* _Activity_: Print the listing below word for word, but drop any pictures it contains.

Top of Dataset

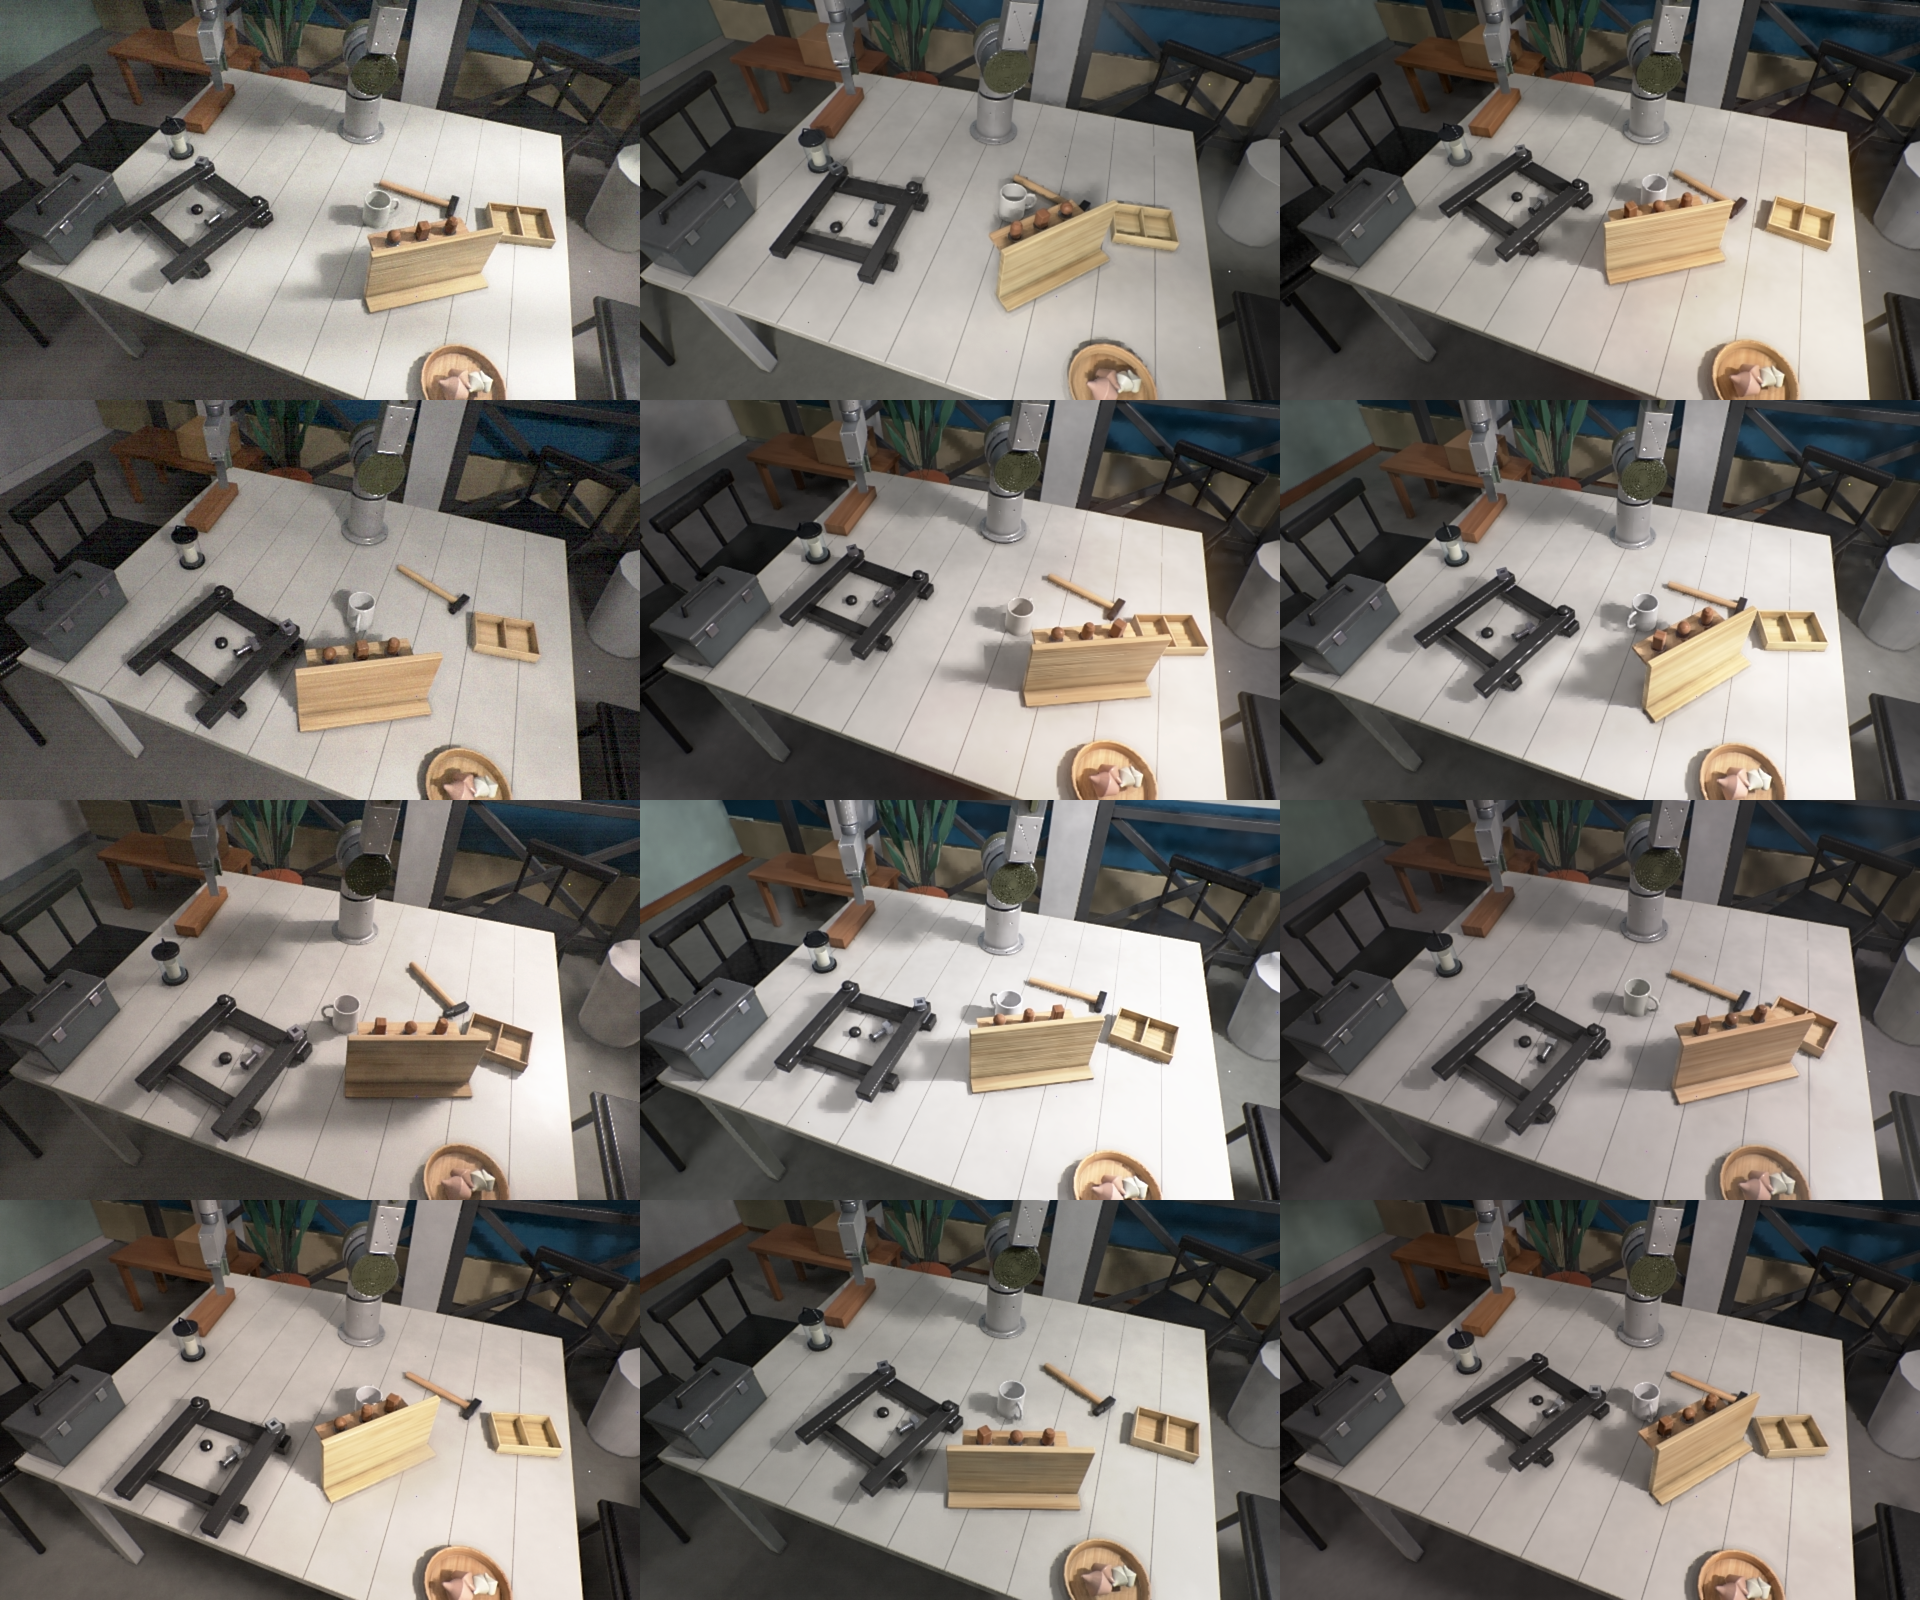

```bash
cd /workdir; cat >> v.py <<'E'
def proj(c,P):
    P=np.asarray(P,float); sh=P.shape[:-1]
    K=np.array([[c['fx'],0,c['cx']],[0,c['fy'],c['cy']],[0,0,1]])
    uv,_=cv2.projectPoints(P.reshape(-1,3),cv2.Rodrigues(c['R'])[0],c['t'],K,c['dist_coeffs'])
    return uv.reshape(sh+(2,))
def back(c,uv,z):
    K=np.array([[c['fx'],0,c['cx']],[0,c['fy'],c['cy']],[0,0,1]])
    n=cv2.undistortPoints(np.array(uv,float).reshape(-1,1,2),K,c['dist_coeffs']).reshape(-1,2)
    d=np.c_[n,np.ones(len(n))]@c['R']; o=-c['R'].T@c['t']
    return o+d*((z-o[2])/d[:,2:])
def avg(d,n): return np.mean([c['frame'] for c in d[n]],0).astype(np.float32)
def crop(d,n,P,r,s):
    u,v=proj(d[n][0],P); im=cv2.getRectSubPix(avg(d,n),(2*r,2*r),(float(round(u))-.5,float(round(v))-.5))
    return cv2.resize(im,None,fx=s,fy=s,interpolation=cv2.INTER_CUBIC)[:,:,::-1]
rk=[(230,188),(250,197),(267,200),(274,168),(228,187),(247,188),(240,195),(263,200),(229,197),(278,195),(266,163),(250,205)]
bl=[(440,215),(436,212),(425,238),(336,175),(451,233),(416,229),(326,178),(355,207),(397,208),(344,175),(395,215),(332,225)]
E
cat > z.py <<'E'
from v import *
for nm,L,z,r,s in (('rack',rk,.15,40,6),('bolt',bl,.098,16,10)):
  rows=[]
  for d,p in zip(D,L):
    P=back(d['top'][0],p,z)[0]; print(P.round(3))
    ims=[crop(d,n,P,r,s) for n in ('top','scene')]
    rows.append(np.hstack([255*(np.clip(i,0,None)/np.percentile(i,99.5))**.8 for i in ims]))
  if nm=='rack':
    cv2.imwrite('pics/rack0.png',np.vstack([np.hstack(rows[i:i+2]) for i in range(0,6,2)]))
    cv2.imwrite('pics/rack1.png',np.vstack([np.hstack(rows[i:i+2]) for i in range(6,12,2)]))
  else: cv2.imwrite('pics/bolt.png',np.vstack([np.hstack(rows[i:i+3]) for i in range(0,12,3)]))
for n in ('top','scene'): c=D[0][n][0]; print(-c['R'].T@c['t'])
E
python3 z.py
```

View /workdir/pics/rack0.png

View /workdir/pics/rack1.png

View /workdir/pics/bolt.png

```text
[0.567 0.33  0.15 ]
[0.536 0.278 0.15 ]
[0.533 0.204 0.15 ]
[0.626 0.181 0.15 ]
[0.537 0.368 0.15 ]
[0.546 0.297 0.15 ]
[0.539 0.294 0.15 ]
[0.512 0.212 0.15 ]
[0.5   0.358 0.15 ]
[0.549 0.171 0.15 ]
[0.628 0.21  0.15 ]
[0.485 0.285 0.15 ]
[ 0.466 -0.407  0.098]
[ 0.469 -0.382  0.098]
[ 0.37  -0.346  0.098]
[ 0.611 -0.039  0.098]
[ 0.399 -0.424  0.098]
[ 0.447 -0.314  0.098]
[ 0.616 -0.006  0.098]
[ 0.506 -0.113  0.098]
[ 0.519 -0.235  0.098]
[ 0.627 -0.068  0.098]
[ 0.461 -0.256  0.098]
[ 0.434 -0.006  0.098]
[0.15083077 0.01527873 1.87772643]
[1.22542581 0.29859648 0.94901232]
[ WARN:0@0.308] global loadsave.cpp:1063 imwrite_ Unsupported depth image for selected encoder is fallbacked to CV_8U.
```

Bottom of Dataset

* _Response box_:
```bash
cd /workdir; cat >> v.py <<'E'
def proj(c,P):
    P=np.asarray(P,float); sh=P.shape[:-1]
    K=np.array([[c['fx'],0,c['cx']],[0,c['fy'],c['cy']],[0,0,1]])
    uv,_=cv2.projectPoints(P.reshape(-1,3),cv2.Rodrigues(c['R'])[0],c['t'],K,c['dist_coeffs'])
    return uv.reshape(sh+(2,))
def back(c,uv,z):
    K=np.array([[c['fx'],0,c['cx']],[0,c['fy'],c['cy']],[0,0,1]])
    n=cv2.undistortPoints(np.array(uv,float).reshape(-1,1,2),K,c['dist_coeffs']).reshape(-1,2)
    d=np.c_[n,np.ones(len(n))]@c['R']; o=-c['R'].T@c['t']
    return o+d*((z-o[2])/d[:,2:])
def avg(d,n): return np.mean([c['frame'] for c in d[n]],0).astype(np.float32)
def crop(d,n,P,r,s):
    u,v=proj(d[n][0],P); im=cv2.getRectSubPix(avg(d,n),(2*r,2*r),(float(round(u))-.5,float(round(v))-.5))
    return cv2.resize(im,None,fx=s,fy=s,interpolation=cv2.INTER_CUBIC)[:,:,::-1]
rk=[(230,188),(250,197),(267,200),(274,168),(228,187),(247,188),(240,195),(263,200),(229,197),(278,195),(266,163),(250,205)]
bl=[(440,215),(436,212),(425,238),(336,175),(451,233),(416,229),(326,178),(355,207),(397,208),(344,175),(395,215),(332,225)]
E
cat > z.py <<'E'
from v import *
for nm,L,z,r,s in (('rack',rk,.15,40,6),('bolt',bl,.098,16,10)):
  rows=[]
  for d,p in zip(D,L):
    P=back(d['top'][0],p,z)[0]; print(P.round(3))
    ims=[crop(d,n,P,r,s) for n in ('top','scene')]
    rows.append(np.hstack([255*(np.clip(i,0,None)/np.percentile(i,99.5))**.8 for i in ims]))
  if nm=='rack':
    cv2.imwrite('pics/rack0.png',np.vstack([np.hstack(rows[i:i+2]) for i in range(0,6,2)]))
    cv2.imwrite('pics/rack1.png',np.vstack([np.hstack(rows[i:i+2]) for i in range(6,12,2)]))
  else: cv2.imwrite('pics/bolt.png',np.vstack([np.hstack(rows[i:i+3]) for i in range(0,12,3)]))
for n in ('top','scene'): c=D[0][n][0]; print(-c['R'].T@c['t'])
E
python3 z.py
```

View /workdir/pics/rack0.png

View /workdir/pics/rack1.png

View /workdir/pics/bolt.png

```text
[0.567 0.33  0.15 ]
[0.536 0.278 0.15 ]
[0.533 0.204 0.15 ]
[0.626 0.181 0.15 ]
[0.537 0.368 0.15 ]
[0.546 0.297 0.15 ]
[0.539 0.294 0.15 ]
[0.512 0.212 0.15 ]
[0.5   0.358 0.15 ]
[0.549 0.171 0.15 ]
[0.628 0.21  0.15 ]
[0.485 0.285 0.15 ]
[ 0.466 -0.407  0.098]
[ 0.469 -0.382  0.098]
[ 0.37  -0.346  0.098]
[ 0.611 -0.039  0.098]
[ 0.399 -0.424  0.098]
[ 0.447 -0.314  0.098]
[ 0.616 -0.006  0.098]
[ 0.506 -0.113  0.098]
[ 0.519 -0.235  0.098]
[ 0.627 -0.068  0.098]
[ 0.461 -0.256  0.098]
[ 0.434 -0.006  0.098]
[0.15083077 0.01527873 1.87772643]
[1.22542581 0.29859648 0.94901232]
[ WARN:0@0.308] global loadsave.cpp:1063 imwrite_ Unsupported depth image for selected encoder is fallbacked to CV_8U.
```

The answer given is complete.